Gold as money in the settlement of international trade has a natural balancing effect.  A fiat dollar produced by the Federal Reserve has no such property.  Since dollars can be produced in unlimited quantities, trade imbalances can be maintained for as long as these dollars are accepted.  Unfortunately, the net flow of manufacturing and good jobs from the West to the East can also be maintained for just as long.  The Federal Government likes this arrangement as many of these dollars flooding the world have no where else to go but to come back the US to fund additional government debt.
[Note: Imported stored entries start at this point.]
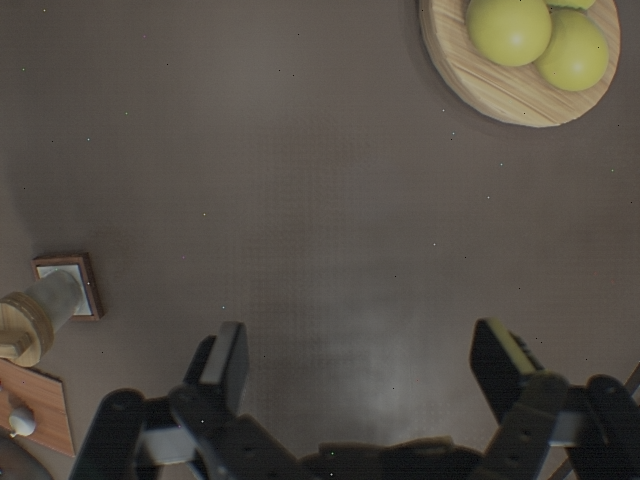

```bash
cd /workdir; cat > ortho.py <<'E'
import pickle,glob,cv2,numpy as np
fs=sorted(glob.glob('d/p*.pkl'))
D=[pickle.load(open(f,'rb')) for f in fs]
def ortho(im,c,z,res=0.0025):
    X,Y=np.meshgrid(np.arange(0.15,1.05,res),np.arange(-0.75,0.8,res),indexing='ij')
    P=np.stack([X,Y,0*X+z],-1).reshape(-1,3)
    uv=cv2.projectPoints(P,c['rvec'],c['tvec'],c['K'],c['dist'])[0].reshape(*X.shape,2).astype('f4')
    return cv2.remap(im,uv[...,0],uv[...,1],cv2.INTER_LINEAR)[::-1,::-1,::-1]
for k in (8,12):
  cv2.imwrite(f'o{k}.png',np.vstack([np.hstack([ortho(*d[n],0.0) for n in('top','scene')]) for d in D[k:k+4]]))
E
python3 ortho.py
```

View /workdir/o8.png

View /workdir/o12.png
In 1971, when the US government defaulted on its obligation to redeem dollars for gold with its trading partners, it set our fate into stone:  A near endless de-industrialization, a loss of quality jobs, a massive rise in the size and power of government, bankruptcy, and ultimately the destruction of the dollar as the world’s reserve currency.

4 Responses to “The fiat dollar and the de-industrialization of America”

  1. Stan

    Mr. Price has clearly stated the problems with fiat money, printed at will by the Federal Reserve, to not only lose jobs, but to devalue the dollar so that our bank accounts become worthless, where bad money follows the good. If we established the gold standard, or silver standard our balance of payments would benefit since the dollars flowing out would decrease, and our goods that we sell abroad would increase. The fear that gold would diminish is unfounded since the price of gold would be free to maintain its high value with the market. The dollar would eventually improve in value to balance the need for gold. Rather than fix the value of gold, let it freely vary with the market. The demand for gold would eventually be balanced by the rise in value of the dollar, thereby countries would not be hording gold as much.

    Reply
  2. Greg White

    I am a US citizen, but a resident of Querétaro, Mexico, since 1995, now retired. I’ve seen your article and previous articles about Hugo Salinas Price, and I confess I’m a little disappointed in the difference between (1) what he says is possible and (2) what he is actually doing, at least for trying to get some movement into silver at the local level.

    Yes, Sr. Salinas Price made his money with the Electra (appliance) stores throughout Mexico, and like the store less than a mile from where I live, many of the Electra stores have “banks” (or finance companies) right in the store. On several occasions I have gone to those banks to try to buy an ounce or two of silver, but they have never had any silver on hand. If they could order it, the cost would be more than that of a local coin shop.

    In a previous article several years ago, Mr. Salinas said he was working on a system within his stores/banks that would allow clients to deposit and hold (silver) money in the banks, but nothing has ever come of that either. Of course, I applaud the idea, and I am very optimistic that a change toward silver is inevitable. The problem is that change is not occurring quickly enough!

    I taught English composition at a university here in Querétaro for over 15 years, and many years ago, one of my students wrote this essay, “Why Mexico Should Adopt a Silver Monetary Standard.” The essay was not long after the major devaluation of ’95, and I recall a lot of discussion among my students about it.

    Thanks a lot for your newsletters.

    Reply
  3. Steve

    The problem now is that no politicians are willing and/or able to make any major changes, or even minor changes, because there’s always somebody who will be against it. Once someone attacks the change, the politicians back down for fear that it might affect their fund-raising or re-election chances. Thus, nothing major will change until some catastrophe makes change inevitable.

    Plus, most Americans are much more concerned about American Idol and ridiculous reality shows than they are about the dollar and its reserve currency status. In fact, I would venture to guess that 90% of Americans don’t even know that the dollar is the World’s reserve currency, or what that even means. Maybe they will learn what that means when the dollar loses that status. Scary.